Despite growing demands for full disclosure, CBS has refused to reveal the source of its documents, which appear to have been written on a modern computer, not a typewriter from the early 1970s. But a growing number of news organizations have identified disgruntled former Texas National Guard soldier Bill Burkett as a possible source for the CBS report.
For years, Mr. Burkett has leveled unsubstantiated charges that Mr. Bush's political operatives sanitized his National Guard records while he was governor of Texas. Mr. Burkett once claimed Bush aides retaliated by sending him to Panama, an assertion he later retracted.
He also has told journalists that after leaving the Guard, he suffered a nervous breakdown and was hospitalized for depression.
Yesterday, The Washington Post reported that the documents appeared to have been faxed to CBS from a Kinko's copy shop in Abilene, Texas, just 21 miles from Mr. Burkett's home. Former National Guard officer Robert Strong told the paper that he was shown the documents during an interview by CBS and that he noticed that one of them bore the fax header: "Kinko's Abilene."
On Wednesday, the New York Times quoted an anonymous CBS staffer who confirmed Mr. Burkett was a source for the "60 Minutes II" report. Earlier this week, Newsweek magazine reported that Mr. Rather's producer on the story, Mary Mapes, flew to Texas over the summer to interview Mr. Burkett.
Meanwhile, U.S. District Judge Harold Baer Jr. Wednesday ordered the Pentagon to make public by next week any unreleased files about Mr. Bush's Vietnam-era Air National Guard service, the Associated Press reported.

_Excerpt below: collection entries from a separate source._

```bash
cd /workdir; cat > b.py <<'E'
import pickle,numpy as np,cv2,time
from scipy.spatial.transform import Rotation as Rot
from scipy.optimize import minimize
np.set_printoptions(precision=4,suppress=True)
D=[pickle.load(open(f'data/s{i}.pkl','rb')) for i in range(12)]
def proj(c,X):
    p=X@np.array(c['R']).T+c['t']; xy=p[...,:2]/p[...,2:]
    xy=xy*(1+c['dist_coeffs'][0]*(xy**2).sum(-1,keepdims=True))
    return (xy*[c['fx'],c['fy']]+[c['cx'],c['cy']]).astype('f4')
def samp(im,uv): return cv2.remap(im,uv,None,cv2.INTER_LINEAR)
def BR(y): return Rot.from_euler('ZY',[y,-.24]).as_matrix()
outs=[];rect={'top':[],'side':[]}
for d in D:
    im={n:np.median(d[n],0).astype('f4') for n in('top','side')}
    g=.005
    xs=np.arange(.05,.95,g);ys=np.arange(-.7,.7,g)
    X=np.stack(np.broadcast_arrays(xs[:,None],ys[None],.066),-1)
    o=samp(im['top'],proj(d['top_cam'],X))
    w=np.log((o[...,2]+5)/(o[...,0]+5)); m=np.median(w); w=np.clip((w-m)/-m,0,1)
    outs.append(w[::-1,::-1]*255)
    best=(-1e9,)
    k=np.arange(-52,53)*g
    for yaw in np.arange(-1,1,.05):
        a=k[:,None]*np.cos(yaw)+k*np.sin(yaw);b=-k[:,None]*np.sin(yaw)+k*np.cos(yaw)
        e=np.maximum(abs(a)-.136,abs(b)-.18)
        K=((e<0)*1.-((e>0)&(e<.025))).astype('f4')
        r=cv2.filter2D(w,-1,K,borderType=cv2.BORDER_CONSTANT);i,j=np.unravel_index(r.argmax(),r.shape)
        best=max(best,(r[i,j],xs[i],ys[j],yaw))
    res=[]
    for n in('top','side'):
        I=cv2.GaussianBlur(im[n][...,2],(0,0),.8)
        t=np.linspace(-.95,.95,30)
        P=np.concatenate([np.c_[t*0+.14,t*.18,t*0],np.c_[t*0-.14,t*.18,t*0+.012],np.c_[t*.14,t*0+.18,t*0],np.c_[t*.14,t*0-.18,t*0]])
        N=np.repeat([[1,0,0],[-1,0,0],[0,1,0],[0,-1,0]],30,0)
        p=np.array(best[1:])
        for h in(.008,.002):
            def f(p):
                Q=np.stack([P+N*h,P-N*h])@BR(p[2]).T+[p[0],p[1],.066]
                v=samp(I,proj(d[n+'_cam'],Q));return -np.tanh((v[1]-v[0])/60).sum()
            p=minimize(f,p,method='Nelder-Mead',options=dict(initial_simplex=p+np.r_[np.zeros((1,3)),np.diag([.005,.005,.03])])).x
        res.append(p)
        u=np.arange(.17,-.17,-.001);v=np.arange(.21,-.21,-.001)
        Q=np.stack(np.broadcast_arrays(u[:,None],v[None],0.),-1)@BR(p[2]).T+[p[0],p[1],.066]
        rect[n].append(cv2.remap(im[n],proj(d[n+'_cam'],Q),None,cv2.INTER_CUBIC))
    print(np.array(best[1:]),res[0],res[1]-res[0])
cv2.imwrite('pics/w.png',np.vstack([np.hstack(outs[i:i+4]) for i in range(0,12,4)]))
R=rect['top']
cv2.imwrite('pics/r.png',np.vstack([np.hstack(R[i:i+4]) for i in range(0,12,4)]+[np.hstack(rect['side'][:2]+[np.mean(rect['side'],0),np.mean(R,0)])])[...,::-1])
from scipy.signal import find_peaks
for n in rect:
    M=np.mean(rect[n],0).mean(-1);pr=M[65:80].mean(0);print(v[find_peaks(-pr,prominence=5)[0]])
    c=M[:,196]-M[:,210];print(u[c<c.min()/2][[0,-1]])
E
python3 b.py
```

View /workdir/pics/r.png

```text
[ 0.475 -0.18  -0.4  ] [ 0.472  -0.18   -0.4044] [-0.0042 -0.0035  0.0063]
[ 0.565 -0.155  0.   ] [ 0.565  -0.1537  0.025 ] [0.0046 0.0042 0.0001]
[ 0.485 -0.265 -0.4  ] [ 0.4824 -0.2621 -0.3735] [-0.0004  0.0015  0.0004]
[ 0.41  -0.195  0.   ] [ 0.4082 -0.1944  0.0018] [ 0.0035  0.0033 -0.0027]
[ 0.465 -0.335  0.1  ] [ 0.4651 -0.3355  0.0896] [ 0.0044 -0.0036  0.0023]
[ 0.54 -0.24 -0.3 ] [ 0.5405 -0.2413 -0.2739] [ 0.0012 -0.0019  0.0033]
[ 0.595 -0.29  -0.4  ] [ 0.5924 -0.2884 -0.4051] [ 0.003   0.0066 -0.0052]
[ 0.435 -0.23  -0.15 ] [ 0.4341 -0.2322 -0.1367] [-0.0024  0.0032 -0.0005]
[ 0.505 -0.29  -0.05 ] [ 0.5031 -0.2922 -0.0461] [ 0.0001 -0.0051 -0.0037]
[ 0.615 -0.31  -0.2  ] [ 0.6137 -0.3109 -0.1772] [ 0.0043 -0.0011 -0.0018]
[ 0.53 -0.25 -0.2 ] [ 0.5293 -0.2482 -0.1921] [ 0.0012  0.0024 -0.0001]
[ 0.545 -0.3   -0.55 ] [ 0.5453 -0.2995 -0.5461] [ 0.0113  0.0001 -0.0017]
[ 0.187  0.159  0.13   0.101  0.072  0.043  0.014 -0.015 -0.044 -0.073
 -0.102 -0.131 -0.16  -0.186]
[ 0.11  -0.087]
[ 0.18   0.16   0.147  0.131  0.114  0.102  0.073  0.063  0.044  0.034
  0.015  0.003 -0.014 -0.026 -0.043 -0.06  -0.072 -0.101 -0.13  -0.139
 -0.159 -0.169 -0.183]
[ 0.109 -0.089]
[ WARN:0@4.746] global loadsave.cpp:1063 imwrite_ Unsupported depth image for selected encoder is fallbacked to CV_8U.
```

Pentagon officials told Judge Baer that they plan to complete their search by Monday. Judge Baer's order was in response to a Freedom of Information Act lawsuit filed by the AP, which led to the disclosure of previously unreleased flight logs from Mr. Bush's days piloting F-102A fighters and other jets.
White House officials have said Mr. Bush ordered the Pentagon earlier this year to conduct a thorough search for the president's records, and officials allowed reporters to review everything that was gathered back in February.